The resistance of the series combination of two resistances is \(\mathrm{S}\), when they are joined in parallel the total resistance is \(\mathrm{P}\) If $S=n P\(, then the minimum possible value of \)n$ is.... (A) 4 (B) 3 (C) 2 (D) 1

Short Answer

Expert verified
The minimum possible value of \(n\) is 4. (A)

Step by step solution

01

Recall the formulas for calculating resistance in series and parallel

Let's denote the two resistances as \(R_1\) and \(R_2\). The formula for calculating the total resistance in series (\(S\)) and parallel (\(P\)) are as follows: For series: \(S = R_1 + R_2\) For parallel: \(\displaystyle P = \frac{R_{1} R_{2}}{R_{1} +R_{2}}\) We are given that \(S = nP\) and our task is to find the minimum value of \(n\).
02

Substitute the formulas for series and parallel into the equation

Replace the values of \(S\) and \(P\) with their respective formulas from Step 1 into the equation \(S = nP\): \(R_1 + R_2 = n \cdot \frac {R_1R_2}{R_1+R_2}\)
03

Simplify the equation and eliminate common terms

The equation from Step 2 can be simplified by multiplying both sides by \((R_1+R_2)\): \((R_1 + R_2)^2 = n R_1 R_2\) Now, expand the left side of the equation: \(R_1^2 + 2R_1R_2 + R_2^2 = n R_1 R_2\)
04

Minimize the value of n

To find the minimum value of \(n\), we will look for the minimum possible non-negative difference between the left side and right side of the equation.

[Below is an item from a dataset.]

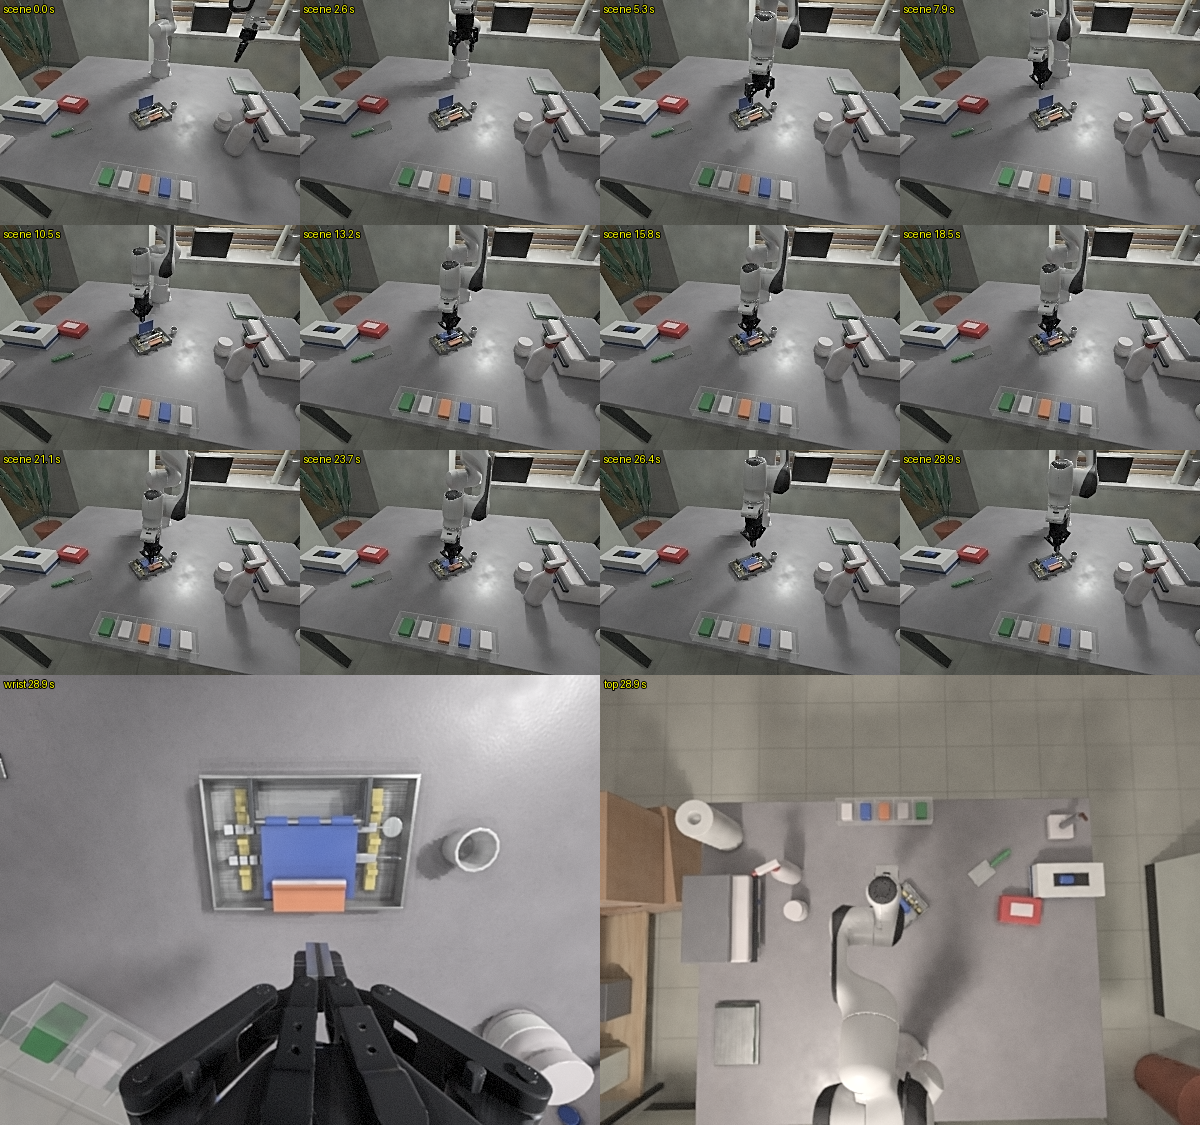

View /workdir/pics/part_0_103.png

This occurs when the equation becomes an equality, which means the right term of the left side (\(R_1^2 + R_2^2\)) should be as small as possible. The smallest value for the sum of squares of two positive values (as resistances are always positive) occurs when both \(R_1\) and \(R_2\) are equal. In that case, \(R_1 = R_2\) Now, substitute this condition into the equation from Step 3: \((R_1 + R_1)^2 = n R_1 R_1\) \(4R_1^2 = n R_1^2\)
05

Solve for n

Now divide both sides by \(R_1^2\) to find the minimum possible value of n: \(n = \frac{4R_1^2}{R_1^2}\) \(n = 4\) So, the minimum possible value of \(n\) is 4, which corresponds to option (A).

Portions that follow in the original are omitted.